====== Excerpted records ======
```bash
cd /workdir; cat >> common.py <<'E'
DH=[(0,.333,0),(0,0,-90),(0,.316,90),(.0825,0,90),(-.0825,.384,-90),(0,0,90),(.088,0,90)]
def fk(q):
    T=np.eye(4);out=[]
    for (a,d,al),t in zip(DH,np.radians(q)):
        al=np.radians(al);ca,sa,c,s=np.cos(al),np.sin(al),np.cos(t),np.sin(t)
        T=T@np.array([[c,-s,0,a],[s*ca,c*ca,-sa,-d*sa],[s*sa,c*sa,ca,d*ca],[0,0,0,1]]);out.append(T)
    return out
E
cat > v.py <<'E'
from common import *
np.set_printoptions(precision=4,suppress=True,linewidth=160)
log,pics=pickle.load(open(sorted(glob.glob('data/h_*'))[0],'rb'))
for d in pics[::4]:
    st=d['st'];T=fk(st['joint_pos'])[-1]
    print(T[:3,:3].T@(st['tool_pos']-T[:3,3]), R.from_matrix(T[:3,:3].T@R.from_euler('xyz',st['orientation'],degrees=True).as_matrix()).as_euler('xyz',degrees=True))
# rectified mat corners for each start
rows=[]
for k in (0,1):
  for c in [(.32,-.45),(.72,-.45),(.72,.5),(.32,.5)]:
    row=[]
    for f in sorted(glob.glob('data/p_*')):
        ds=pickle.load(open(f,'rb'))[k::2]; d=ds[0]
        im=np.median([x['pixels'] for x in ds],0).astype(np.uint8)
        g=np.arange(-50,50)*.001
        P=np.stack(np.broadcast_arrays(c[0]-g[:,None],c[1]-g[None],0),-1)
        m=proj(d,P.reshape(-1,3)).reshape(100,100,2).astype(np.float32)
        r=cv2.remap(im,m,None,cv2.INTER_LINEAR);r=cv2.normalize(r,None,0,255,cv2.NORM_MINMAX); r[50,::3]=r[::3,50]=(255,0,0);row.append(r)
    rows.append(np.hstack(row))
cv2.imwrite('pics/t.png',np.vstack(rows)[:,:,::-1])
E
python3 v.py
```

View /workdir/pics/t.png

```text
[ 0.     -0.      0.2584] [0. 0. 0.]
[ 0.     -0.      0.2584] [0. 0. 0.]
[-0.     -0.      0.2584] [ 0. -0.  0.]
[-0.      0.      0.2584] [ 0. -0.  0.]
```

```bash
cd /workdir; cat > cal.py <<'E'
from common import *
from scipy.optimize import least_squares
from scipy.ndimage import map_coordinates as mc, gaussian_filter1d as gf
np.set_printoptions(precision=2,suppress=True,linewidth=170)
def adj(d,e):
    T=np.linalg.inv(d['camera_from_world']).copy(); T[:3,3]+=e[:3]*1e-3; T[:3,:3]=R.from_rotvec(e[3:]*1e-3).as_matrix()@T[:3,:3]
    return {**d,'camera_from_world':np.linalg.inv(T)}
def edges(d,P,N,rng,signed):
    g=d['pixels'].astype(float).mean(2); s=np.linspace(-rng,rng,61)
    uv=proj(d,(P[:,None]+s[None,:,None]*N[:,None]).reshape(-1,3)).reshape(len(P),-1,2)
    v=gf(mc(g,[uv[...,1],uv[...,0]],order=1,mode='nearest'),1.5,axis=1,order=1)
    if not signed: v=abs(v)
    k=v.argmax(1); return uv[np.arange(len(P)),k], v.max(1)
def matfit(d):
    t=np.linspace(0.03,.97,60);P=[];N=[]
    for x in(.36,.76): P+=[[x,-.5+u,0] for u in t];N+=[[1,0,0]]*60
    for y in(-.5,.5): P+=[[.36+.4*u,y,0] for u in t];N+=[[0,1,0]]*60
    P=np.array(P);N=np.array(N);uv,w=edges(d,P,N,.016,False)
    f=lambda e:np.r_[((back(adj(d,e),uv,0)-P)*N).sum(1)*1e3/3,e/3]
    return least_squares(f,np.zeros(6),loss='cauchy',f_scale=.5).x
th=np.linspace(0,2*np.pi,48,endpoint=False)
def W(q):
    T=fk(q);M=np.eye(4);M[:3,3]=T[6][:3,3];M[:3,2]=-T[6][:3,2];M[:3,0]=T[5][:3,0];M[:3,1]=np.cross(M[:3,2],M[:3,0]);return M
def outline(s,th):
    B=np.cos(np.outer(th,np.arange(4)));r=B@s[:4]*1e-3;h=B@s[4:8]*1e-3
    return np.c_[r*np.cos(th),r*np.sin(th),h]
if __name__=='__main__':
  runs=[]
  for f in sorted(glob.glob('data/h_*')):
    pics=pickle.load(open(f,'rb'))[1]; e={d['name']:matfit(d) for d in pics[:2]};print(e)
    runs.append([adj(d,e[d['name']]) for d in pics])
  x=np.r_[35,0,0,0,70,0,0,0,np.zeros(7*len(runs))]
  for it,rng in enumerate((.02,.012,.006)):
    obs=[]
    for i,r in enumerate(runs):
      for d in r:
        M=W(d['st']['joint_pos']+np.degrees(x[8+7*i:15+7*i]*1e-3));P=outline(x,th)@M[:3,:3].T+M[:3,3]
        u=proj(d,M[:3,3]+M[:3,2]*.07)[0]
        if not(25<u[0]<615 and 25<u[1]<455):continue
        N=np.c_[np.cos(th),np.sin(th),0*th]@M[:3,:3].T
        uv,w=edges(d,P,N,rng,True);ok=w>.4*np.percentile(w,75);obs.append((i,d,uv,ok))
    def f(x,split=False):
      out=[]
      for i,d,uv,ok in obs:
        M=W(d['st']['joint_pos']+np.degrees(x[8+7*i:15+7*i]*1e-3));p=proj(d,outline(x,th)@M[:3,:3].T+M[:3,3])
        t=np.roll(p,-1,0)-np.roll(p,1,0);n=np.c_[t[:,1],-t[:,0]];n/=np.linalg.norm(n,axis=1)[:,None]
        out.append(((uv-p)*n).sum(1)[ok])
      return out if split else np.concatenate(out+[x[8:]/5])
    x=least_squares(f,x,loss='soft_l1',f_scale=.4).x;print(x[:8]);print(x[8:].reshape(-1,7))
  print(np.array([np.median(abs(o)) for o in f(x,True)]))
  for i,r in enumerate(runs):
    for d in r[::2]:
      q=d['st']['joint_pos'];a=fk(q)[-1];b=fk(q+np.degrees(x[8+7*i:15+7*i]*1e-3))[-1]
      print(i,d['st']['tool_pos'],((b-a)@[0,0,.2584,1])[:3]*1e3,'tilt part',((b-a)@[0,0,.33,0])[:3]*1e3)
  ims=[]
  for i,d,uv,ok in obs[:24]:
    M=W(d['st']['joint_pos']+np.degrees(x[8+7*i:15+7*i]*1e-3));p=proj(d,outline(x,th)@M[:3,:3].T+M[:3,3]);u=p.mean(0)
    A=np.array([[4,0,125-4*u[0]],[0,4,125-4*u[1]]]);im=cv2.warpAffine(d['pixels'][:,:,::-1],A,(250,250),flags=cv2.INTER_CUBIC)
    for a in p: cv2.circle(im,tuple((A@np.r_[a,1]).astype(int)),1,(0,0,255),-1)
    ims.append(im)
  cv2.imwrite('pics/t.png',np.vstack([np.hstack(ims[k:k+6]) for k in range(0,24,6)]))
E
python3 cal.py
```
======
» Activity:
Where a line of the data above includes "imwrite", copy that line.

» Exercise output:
cv2.imwrite('pics/t.png',np.vstack(rows)[:,:,::-1])
  cv2.imwrite('pics/t.png',np.vstack([np.hstack(ims[k:k+6]) for k in range(0,24,6)]))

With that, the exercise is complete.